Depending on the type of aquatic life a certain amount of oxygen should be present in water which can support aquatic life in water. This is the measure of quality of water as well.
Increase in the organic matter in water will certainly increase its oxygen demand. If sufficient oxygen is not available because of any reason, microorganisms would not be able to decompose all organic matter and this will affect the quality of water.
The decay of organic matter in water is measured as biochemical or chemical oxygen demand.
BOD value is expressed in milligrams of oxygen consumed per litre in 5 days of incubation at 20 C.
Total biochemical oxygen demand
The amount of oxygen required to completely oxidize the organic compounds to carbon dioxide and water through generation of microbial growth, decay and cannibalism is total biochemical oxygen demand of water.
- Most pristine rivers will have a 5 day carbonated BOD below 1 mg/L.
- Moderately polluted rivers may have a BOD value in the range of 2 to 8 mg/L.

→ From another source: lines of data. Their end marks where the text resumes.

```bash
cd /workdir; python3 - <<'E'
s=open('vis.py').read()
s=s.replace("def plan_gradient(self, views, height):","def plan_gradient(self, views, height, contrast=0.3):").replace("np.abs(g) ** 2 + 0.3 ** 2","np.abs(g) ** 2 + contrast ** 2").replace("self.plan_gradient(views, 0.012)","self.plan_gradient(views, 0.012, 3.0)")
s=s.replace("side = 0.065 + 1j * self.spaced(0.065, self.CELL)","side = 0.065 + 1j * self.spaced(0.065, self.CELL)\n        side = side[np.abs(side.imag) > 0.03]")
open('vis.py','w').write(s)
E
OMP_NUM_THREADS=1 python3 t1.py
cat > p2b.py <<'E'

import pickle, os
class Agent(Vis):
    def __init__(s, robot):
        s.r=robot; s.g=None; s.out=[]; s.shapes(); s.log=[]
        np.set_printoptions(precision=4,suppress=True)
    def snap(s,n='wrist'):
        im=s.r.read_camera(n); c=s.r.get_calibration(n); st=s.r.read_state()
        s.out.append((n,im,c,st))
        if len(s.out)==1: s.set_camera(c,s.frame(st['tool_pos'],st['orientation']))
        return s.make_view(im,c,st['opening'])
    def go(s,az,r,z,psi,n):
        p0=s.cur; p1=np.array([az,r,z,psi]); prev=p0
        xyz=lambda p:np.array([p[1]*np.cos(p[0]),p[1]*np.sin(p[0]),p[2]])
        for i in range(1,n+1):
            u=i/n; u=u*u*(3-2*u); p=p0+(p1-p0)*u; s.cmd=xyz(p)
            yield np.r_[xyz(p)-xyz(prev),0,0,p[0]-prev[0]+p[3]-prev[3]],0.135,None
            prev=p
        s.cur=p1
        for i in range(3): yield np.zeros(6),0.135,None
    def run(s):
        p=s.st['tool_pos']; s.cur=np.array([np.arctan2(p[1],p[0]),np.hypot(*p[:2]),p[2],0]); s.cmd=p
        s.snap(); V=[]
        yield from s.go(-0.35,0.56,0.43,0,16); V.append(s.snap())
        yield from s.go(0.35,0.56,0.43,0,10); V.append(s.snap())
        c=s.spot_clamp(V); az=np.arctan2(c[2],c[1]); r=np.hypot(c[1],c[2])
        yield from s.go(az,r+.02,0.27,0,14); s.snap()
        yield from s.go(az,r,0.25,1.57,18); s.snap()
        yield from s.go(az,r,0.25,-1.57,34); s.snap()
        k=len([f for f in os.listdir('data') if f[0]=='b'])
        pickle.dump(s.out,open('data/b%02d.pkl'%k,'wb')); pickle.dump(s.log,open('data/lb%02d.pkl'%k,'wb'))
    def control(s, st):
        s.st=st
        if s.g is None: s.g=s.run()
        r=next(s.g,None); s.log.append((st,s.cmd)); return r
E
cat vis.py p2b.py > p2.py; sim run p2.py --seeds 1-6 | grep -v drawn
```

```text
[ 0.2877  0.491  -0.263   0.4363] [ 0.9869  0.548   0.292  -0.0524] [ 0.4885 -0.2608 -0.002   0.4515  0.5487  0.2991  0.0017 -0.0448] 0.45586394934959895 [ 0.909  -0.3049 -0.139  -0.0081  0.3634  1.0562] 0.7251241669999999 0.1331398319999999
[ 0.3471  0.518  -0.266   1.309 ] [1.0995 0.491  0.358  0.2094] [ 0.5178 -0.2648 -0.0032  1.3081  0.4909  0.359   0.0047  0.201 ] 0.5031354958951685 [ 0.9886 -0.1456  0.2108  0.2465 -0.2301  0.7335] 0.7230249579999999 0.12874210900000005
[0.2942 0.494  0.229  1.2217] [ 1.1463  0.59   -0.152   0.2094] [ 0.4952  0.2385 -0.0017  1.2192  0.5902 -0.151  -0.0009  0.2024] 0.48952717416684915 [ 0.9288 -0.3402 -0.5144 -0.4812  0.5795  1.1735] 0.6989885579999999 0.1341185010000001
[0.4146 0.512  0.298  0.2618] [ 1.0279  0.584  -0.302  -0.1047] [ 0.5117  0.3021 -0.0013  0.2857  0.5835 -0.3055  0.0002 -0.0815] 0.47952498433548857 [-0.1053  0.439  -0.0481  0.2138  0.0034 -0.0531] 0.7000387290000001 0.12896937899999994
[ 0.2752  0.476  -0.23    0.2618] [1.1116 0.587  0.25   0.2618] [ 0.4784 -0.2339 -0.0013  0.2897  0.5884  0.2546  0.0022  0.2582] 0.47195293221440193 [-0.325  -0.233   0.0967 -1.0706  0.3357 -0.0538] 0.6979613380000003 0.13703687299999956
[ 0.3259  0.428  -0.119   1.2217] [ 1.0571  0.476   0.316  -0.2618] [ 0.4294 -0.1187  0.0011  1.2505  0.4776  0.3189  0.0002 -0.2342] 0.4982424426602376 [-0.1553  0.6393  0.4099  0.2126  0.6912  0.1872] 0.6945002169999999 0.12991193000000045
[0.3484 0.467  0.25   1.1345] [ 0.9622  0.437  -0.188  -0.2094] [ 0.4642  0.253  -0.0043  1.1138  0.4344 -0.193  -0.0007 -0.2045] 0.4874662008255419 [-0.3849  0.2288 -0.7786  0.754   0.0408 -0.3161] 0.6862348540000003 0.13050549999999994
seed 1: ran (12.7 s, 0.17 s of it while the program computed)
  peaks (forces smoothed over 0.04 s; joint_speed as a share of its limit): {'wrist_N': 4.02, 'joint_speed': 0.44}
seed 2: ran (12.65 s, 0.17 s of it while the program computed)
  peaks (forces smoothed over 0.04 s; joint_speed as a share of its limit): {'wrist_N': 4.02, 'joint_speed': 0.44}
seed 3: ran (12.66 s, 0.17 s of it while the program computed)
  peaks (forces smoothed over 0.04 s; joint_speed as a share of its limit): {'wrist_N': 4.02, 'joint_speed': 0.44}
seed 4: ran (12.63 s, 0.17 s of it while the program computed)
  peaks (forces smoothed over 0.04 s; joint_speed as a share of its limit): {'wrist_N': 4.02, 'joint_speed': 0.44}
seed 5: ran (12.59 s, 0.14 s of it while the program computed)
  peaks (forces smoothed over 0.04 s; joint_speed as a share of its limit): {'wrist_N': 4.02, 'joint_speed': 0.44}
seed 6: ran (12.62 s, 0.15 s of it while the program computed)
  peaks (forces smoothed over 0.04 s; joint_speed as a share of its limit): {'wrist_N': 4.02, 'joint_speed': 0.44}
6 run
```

- Severely polluted river BOD may jump to 8 mg/L.
- Municipal sewage that is efficiently treated by a three stage process would have a value of 20 mg/L.
- Untreated sewage may have a BOD value of 600 mg/L in Europe and 200 mg/L in US.
Use of BOD
- BOD is used in measuring waste loadings to treatment plants and in evaluating the BOD removal efficiency of such treatment systems.
- It also tells about the quality of water and about the aquatic life present in particular ecosystems.